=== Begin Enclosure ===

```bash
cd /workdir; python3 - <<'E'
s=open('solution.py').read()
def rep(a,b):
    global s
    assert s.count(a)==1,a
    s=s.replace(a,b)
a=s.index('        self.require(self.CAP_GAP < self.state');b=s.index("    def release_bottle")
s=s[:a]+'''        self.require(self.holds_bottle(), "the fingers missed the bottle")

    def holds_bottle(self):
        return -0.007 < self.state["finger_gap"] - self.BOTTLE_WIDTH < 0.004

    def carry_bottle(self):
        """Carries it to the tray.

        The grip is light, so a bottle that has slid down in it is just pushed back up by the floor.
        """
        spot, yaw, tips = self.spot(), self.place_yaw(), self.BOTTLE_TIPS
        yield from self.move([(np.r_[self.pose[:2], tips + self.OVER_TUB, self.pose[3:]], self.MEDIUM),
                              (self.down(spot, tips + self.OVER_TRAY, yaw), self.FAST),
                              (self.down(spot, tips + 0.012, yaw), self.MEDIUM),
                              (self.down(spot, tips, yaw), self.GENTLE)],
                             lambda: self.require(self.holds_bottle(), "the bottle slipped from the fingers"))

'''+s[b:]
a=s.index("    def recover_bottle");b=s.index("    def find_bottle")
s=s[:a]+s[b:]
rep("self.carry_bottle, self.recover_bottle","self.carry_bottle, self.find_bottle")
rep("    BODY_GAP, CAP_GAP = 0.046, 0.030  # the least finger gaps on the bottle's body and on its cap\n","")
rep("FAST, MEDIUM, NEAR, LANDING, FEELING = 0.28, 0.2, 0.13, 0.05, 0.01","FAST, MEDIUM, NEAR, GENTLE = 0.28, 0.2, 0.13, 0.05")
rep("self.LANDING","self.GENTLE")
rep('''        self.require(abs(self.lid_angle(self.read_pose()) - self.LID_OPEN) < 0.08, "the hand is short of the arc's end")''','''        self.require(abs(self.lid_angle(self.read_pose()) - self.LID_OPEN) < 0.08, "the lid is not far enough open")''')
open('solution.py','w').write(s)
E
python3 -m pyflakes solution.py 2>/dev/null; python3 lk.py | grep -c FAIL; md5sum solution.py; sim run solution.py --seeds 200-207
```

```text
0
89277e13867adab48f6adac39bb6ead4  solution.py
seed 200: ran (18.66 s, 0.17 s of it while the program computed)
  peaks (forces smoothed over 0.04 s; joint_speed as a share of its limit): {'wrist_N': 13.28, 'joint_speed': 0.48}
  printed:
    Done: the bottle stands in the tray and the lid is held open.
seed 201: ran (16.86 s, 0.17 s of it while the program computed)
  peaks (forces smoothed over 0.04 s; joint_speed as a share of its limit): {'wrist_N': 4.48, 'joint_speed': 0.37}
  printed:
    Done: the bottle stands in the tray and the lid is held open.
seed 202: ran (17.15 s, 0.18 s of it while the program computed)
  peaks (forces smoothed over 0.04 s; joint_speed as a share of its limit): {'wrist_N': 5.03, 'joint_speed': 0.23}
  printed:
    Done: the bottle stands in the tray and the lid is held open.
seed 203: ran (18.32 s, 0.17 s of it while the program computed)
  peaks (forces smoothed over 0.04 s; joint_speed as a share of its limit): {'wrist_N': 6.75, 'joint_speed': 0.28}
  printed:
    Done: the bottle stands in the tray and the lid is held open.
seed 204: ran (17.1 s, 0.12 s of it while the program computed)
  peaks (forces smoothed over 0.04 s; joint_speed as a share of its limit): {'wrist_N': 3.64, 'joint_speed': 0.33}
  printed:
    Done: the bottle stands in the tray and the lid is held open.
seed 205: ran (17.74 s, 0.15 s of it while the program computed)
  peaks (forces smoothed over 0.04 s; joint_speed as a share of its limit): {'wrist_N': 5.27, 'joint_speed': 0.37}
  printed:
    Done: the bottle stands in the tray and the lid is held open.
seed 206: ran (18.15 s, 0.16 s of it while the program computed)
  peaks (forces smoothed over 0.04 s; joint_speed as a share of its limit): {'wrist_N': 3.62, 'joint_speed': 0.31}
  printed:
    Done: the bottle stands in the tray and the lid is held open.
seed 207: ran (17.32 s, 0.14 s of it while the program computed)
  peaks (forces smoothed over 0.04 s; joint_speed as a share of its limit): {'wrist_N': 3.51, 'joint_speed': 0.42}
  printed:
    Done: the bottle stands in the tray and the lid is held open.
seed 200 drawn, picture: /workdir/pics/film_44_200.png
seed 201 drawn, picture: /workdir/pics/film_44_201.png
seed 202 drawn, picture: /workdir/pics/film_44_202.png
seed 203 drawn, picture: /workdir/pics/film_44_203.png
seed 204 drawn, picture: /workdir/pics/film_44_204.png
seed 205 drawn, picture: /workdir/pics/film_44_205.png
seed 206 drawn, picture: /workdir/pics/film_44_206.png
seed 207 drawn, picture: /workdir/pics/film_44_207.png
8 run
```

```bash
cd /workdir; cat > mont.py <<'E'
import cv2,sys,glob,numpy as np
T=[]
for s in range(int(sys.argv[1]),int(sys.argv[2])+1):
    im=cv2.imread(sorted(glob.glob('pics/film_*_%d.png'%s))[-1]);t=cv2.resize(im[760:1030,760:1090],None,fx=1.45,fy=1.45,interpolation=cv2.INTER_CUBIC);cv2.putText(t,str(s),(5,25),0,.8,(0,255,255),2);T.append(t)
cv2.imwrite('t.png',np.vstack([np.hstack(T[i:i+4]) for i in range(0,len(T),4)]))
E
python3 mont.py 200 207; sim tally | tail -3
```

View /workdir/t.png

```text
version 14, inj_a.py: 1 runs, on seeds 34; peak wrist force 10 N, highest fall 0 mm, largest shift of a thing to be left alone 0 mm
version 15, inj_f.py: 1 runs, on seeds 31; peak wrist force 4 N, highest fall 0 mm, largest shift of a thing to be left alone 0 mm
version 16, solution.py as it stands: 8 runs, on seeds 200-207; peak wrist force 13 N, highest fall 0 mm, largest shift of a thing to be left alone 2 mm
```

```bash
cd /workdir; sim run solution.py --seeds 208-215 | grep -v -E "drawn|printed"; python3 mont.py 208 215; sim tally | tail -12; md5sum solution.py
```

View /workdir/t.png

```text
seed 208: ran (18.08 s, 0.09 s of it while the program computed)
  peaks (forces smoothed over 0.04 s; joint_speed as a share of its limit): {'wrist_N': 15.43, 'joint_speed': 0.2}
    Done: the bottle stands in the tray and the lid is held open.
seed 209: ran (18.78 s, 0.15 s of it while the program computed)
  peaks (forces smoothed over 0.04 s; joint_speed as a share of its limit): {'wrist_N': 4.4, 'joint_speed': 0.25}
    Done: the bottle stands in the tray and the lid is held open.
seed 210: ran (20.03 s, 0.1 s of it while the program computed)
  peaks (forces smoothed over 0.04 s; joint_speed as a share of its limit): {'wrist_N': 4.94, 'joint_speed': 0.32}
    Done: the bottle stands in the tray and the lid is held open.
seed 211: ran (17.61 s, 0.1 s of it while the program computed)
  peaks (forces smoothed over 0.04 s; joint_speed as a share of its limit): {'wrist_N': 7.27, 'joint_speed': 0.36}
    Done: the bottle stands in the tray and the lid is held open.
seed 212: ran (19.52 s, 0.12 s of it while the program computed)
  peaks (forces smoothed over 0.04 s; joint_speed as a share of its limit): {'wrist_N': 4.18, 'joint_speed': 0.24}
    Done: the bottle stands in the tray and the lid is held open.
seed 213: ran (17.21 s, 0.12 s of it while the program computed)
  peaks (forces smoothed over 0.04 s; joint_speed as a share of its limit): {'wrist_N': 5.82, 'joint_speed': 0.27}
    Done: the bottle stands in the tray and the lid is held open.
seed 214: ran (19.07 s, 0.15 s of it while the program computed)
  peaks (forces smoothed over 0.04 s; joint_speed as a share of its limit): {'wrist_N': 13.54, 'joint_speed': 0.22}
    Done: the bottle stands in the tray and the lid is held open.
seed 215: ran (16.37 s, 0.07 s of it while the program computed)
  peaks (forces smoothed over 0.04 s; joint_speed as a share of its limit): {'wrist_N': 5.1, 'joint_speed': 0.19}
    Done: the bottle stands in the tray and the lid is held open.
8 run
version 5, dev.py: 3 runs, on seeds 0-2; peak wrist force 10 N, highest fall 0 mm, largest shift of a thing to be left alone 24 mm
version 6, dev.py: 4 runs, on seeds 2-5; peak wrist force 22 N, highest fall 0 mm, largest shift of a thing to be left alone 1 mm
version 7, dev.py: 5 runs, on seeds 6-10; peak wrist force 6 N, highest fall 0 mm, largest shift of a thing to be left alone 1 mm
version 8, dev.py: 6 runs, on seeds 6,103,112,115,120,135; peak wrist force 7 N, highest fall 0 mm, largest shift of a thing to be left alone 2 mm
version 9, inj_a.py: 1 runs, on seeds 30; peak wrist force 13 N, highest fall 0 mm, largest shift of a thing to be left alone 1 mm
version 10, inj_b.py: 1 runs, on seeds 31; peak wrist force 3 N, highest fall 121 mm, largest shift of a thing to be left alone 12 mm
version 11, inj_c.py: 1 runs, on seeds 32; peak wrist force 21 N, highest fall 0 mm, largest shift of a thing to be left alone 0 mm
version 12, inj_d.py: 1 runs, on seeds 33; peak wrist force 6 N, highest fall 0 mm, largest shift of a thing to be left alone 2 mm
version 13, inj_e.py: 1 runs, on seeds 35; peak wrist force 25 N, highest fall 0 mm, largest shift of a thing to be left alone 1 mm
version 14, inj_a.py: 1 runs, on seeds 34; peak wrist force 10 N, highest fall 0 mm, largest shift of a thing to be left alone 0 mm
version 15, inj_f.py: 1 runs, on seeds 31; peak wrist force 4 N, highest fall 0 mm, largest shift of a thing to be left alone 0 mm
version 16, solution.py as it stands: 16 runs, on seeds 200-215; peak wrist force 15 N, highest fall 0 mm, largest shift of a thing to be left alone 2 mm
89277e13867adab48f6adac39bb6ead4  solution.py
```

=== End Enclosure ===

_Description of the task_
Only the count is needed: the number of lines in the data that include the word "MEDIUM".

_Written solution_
3